In this section, "function" means a method, function, or generator.

A function must have a docstring, unless it meets all of the following criteria:

-   not externally visible
-   very short
-   obvious

A docstring should give enough information to write a call to the function
without reading the function's code. The docstring should describe the
function's calling syntax and its semantics, but generally not its
implementation details, unless those details are relevant to how the function is
to be used. For example, a function that mutates one of its arguments as a side
effect should note that in its docstring. Otherwise, subtle but important
details of a function's implementation that are not relevant to the caller are
better expressed as comments alongside the code than within the function's
docstring.

The docstring should be descriptive-style (`"""Fetches rows from a
Bigtable."""`) rather than imperative-style (`"""Fetch rows from a
Bigtable."""`). The docstring for a `@property` data descriptor should use the
same style as the docstring for an attribute or a
<a href="#doc-function-args">function argument</a> (`"""The Bigtable path."""`,
rather than `"""Returns the Bigtable path."""`).

A method that overrides a method from a base class may have a simple docstring
sending the reader to its overridden method's docstring, such as `"""See base
class."""`. The rationale is that there is no need to repeat in many places
documentation that is already present in the base method's docstring. However,
if the overriding method's behavior is substantially different from the
overridden method, or details need to be provided (e.g., documenting additional
side effects), a docstring with at least those differences is required on the
overriding method.

Certain aspects of a function should be documented in special sections, listed
below. Each section begins with a heading line, which ends with a colon. All
sections other than the heading should maintain a hanging indent of two or four
spaces (be consistent within a file). These sections can be omitted in cases
where the function's name and signature are informative enough that it can be
aptly described using a one-line docstring.

<a id="doc-function-args"></a>
[*Args:*](#doc-function-args)
:   List each parameter by name. A description should follow the name, and be
    separated by a colon followed by either a space or newline. If the
    description is too long to fit on a single 80-character line, use a hanging
    indent of 2 or 4 spaces more than the parameter name (be consistent with the
    rest of the docstrings in the file). The description should include required
    type(s) if the code does not contain a corresponding type annotation. If a
    function accepts `*foo` (variable length argument lists) and/or `**bar`
    (arbitrary keyword arguments), they should be listed as `*foo` and `**bar`.

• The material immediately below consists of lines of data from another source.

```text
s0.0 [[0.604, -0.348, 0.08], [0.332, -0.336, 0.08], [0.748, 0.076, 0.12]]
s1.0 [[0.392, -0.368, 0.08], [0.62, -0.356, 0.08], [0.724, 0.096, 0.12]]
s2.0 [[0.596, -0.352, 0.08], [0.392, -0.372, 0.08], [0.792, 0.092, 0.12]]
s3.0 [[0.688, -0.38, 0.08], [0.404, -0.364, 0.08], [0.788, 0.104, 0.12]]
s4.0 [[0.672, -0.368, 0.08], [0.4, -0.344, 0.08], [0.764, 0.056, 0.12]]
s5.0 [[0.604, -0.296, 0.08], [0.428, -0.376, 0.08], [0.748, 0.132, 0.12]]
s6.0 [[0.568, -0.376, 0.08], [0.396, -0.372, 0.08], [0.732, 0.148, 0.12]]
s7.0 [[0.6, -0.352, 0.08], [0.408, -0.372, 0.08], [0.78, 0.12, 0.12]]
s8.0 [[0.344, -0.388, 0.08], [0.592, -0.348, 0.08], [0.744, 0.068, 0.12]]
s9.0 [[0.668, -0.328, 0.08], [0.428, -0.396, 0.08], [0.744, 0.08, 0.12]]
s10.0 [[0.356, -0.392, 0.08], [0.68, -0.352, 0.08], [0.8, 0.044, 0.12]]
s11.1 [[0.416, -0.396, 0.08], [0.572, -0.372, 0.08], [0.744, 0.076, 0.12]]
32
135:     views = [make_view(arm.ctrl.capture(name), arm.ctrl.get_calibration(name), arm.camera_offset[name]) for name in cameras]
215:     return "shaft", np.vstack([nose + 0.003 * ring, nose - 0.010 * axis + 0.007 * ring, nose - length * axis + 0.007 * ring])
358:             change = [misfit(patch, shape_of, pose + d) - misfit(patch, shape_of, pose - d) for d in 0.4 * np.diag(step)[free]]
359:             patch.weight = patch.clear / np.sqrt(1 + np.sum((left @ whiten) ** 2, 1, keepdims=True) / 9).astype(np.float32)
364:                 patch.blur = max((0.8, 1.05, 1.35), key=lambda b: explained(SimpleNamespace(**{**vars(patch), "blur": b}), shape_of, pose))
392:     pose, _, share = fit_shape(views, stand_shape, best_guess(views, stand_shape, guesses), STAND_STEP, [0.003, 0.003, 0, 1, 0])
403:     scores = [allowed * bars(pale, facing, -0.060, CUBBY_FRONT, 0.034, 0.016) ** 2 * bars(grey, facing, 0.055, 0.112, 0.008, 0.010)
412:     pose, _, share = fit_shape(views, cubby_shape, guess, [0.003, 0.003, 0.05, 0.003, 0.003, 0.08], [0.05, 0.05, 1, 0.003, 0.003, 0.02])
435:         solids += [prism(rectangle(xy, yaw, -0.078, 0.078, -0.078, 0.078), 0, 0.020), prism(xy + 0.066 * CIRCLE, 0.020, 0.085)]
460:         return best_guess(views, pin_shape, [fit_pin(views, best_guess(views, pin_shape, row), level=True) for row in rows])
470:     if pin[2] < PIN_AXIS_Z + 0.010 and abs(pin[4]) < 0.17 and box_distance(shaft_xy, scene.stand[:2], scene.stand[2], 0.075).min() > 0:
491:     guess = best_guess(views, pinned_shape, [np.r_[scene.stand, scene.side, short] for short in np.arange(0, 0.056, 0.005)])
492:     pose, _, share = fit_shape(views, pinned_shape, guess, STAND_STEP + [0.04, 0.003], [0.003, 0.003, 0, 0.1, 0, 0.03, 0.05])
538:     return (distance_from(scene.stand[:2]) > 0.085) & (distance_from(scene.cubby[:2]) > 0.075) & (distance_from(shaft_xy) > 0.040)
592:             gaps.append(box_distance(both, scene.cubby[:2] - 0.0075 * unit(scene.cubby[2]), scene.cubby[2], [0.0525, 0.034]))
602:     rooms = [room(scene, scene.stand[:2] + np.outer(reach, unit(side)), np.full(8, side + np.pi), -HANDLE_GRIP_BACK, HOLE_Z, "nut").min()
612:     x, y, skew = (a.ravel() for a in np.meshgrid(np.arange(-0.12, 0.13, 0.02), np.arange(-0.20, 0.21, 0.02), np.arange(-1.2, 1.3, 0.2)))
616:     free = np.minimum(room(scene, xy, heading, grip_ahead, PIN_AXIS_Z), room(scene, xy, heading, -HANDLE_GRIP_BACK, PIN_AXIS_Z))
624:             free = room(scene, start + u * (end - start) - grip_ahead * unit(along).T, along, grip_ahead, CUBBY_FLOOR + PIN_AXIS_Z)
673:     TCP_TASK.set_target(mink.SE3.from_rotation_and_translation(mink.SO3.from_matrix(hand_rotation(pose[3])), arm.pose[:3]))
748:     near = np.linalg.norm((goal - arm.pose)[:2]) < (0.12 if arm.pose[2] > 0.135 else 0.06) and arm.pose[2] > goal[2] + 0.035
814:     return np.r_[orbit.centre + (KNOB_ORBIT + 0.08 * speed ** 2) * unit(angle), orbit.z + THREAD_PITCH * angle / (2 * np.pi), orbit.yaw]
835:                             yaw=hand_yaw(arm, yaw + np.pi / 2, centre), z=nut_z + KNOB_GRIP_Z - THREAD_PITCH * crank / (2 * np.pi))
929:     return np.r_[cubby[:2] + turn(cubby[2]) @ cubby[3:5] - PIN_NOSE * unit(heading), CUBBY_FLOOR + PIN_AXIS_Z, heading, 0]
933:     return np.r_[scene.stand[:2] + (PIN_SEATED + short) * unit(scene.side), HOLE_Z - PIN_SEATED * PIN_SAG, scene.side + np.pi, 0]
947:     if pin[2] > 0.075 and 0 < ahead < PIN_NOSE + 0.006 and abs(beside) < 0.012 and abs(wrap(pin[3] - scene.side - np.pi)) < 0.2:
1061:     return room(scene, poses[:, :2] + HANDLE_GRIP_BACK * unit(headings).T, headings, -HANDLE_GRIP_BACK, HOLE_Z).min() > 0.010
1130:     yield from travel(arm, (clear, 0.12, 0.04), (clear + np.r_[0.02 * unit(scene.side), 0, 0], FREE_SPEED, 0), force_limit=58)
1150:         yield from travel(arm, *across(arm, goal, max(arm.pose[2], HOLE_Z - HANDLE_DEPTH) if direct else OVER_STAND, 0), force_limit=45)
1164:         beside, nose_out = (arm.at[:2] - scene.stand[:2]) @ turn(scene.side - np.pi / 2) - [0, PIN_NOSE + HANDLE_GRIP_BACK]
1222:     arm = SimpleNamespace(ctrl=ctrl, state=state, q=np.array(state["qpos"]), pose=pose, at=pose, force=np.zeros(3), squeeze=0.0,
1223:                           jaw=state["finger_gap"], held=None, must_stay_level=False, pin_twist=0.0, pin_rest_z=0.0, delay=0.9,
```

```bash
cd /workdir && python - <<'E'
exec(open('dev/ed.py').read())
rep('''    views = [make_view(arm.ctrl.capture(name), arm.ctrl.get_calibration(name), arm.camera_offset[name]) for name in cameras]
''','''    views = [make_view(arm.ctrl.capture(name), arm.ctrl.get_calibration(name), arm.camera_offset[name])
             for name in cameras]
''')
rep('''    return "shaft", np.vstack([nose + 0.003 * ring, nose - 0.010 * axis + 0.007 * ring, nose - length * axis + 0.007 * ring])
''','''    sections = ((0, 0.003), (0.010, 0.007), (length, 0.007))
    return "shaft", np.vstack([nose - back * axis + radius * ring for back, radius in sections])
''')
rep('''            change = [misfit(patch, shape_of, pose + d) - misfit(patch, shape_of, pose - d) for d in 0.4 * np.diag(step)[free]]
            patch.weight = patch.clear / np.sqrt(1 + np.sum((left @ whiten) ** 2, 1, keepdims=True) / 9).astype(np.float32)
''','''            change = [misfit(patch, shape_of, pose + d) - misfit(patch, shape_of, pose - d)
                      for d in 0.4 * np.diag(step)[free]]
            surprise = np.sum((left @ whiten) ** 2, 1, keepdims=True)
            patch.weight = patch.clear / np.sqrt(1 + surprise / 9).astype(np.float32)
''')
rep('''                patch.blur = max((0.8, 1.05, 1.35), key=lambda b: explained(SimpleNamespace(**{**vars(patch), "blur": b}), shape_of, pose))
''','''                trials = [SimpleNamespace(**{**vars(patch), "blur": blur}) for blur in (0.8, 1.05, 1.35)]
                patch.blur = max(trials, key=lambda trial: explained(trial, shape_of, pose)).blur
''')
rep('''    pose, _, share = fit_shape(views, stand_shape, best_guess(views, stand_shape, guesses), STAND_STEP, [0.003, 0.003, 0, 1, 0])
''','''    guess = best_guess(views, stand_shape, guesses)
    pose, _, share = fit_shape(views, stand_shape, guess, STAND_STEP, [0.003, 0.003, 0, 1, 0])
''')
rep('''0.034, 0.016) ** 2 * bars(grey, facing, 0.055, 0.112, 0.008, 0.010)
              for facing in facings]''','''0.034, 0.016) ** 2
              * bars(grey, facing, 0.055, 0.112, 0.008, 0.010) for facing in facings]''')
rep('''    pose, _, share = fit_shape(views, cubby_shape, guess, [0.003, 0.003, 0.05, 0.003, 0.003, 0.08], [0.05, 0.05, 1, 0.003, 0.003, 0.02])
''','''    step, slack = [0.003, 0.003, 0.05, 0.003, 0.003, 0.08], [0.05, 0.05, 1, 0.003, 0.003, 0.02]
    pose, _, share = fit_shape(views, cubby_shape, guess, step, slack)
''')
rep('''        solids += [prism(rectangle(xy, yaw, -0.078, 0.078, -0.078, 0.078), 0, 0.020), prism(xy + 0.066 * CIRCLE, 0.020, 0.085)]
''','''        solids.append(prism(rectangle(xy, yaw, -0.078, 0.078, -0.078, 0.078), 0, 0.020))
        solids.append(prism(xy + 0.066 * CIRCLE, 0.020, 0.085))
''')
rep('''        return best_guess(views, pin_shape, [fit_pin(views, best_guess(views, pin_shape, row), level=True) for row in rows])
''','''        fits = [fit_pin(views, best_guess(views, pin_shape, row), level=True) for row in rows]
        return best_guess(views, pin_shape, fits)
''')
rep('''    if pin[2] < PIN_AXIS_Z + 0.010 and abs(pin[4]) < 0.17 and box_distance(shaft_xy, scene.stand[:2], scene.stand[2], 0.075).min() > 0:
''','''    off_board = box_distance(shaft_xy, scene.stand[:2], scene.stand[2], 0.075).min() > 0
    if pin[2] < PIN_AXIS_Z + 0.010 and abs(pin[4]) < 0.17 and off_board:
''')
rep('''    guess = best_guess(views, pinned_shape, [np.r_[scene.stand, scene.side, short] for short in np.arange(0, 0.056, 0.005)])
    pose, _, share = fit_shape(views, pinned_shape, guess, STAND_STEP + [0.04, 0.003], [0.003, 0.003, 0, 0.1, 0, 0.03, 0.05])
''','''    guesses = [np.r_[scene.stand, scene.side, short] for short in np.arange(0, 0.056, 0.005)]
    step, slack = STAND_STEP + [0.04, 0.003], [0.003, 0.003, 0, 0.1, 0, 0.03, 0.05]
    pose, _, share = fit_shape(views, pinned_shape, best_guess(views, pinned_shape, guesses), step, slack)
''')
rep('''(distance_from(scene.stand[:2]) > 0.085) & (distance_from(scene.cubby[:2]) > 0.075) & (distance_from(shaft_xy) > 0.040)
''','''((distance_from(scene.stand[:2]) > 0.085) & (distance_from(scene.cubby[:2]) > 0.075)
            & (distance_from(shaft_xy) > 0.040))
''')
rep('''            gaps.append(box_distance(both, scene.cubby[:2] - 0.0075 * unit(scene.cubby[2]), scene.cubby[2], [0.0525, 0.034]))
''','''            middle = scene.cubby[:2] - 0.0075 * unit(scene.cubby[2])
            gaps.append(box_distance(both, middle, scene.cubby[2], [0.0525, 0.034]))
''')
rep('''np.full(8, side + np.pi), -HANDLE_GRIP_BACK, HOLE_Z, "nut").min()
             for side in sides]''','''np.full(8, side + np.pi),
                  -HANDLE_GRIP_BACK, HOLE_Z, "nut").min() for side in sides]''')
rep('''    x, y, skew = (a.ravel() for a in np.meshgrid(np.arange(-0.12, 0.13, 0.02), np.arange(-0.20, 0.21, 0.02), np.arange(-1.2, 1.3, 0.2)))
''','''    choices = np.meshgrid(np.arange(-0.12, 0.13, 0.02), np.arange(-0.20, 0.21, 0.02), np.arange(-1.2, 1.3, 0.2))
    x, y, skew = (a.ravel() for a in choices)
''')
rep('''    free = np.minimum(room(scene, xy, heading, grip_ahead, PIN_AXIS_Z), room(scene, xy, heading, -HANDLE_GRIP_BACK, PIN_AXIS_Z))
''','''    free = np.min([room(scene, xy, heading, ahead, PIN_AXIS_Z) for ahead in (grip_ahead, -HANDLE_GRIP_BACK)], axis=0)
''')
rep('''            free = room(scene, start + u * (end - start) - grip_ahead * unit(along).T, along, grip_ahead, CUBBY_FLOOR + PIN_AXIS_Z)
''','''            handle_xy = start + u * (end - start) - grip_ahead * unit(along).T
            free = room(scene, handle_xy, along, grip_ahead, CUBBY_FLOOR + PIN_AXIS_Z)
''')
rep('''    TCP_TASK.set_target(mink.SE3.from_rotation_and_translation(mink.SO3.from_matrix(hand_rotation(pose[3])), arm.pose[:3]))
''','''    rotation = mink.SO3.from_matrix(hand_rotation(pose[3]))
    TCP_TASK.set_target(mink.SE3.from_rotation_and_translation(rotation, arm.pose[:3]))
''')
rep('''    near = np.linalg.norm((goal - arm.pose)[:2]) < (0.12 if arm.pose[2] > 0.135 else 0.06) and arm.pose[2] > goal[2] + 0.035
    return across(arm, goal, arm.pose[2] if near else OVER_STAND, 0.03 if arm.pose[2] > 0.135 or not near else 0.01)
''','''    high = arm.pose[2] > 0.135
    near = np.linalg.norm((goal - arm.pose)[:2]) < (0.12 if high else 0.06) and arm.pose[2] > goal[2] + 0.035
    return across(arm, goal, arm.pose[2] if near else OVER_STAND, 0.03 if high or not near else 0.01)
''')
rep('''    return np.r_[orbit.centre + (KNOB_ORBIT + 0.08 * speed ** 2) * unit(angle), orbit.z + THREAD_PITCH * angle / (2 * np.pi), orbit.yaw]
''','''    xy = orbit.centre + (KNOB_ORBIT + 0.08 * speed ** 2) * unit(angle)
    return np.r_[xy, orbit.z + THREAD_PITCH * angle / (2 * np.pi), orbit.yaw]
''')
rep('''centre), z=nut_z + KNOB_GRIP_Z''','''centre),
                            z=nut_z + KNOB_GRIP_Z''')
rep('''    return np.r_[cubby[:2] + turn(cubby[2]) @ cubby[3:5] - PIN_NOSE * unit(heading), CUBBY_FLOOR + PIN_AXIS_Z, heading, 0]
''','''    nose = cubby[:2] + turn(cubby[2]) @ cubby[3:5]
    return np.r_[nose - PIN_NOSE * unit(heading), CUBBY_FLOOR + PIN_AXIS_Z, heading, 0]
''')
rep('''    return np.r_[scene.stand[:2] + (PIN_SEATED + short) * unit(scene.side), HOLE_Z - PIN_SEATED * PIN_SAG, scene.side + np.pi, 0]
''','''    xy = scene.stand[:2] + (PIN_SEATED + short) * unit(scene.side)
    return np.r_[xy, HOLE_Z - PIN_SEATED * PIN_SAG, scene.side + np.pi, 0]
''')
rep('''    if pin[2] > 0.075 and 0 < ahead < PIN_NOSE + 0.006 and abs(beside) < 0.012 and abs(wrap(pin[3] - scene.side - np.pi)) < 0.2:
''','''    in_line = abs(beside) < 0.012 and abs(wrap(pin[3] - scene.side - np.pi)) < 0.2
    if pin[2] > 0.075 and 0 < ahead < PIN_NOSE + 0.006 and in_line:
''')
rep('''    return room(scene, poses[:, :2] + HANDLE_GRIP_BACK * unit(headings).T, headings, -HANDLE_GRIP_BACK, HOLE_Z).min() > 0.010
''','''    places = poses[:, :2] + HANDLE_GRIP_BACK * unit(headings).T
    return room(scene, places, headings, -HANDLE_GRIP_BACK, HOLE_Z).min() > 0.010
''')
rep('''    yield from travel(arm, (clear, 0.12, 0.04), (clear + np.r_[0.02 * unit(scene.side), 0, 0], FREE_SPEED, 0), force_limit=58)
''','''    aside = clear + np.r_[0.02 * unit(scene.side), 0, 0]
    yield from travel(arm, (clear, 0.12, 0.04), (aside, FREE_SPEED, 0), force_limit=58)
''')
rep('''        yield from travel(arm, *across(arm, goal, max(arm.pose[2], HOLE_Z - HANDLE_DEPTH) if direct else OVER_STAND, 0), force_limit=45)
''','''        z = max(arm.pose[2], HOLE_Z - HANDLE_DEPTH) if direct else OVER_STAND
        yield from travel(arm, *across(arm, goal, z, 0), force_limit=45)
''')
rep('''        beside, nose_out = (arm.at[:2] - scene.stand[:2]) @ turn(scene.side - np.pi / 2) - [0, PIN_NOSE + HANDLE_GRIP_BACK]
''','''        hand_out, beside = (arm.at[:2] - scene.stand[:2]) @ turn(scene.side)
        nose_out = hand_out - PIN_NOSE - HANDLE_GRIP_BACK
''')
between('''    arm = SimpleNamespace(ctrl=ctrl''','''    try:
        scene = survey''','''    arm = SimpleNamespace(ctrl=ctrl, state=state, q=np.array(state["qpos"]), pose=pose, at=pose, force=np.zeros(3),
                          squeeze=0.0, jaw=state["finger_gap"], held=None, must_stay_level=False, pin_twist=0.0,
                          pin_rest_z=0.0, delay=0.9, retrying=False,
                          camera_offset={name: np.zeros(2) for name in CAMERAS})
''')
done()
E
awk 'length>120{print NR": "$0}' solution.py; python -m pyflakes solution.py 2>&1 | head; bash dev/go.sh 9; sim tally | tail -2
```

<a id="doc-function-returns"></a>
[*Returns:* (or *Yields:* for generators)](#doc-function-returns)
:   Describe the type and semantics of the return value. If the function only
    returns None, this section is not required. It may also be omitted if the
    docstring starts with Returns or Yields (e.g. `"""Returns row from Bigtable
    as a tuple of strings."""`) and the opening sentence is sufficient to
    describe the return value. Do not imitate 'NumPy style'
    ([example](http://numpy.org/doc/stable/reference/generated/numpy.linalg.qr.html)),
    which frequently documents a tuple return value as if it were multiple
    return values with individual names (never mentioning the tuple). Instead,
    describe such a return value as: "Returns: A tuple (mat_a, mat_b), where
    mat_a is ..., and ...". The auxiliary names in the docstring need not
    necessarily correspond to any internal names used in the function body (as
    those are not part of the API).

<a id="doc-function-raises"></a>
[*Raises:*](#doc-function-raises)
:   List all exceptions that are relevant to the interface followed by a
    description. Use a similar exception name + colon + space or newline and
    hanging indent style as described in *Args:*. You should not document
    exceptions that get raised if the API specified in the docstring is violated
    (because this would paradoxically make behavior under violation of the API
    part of the API).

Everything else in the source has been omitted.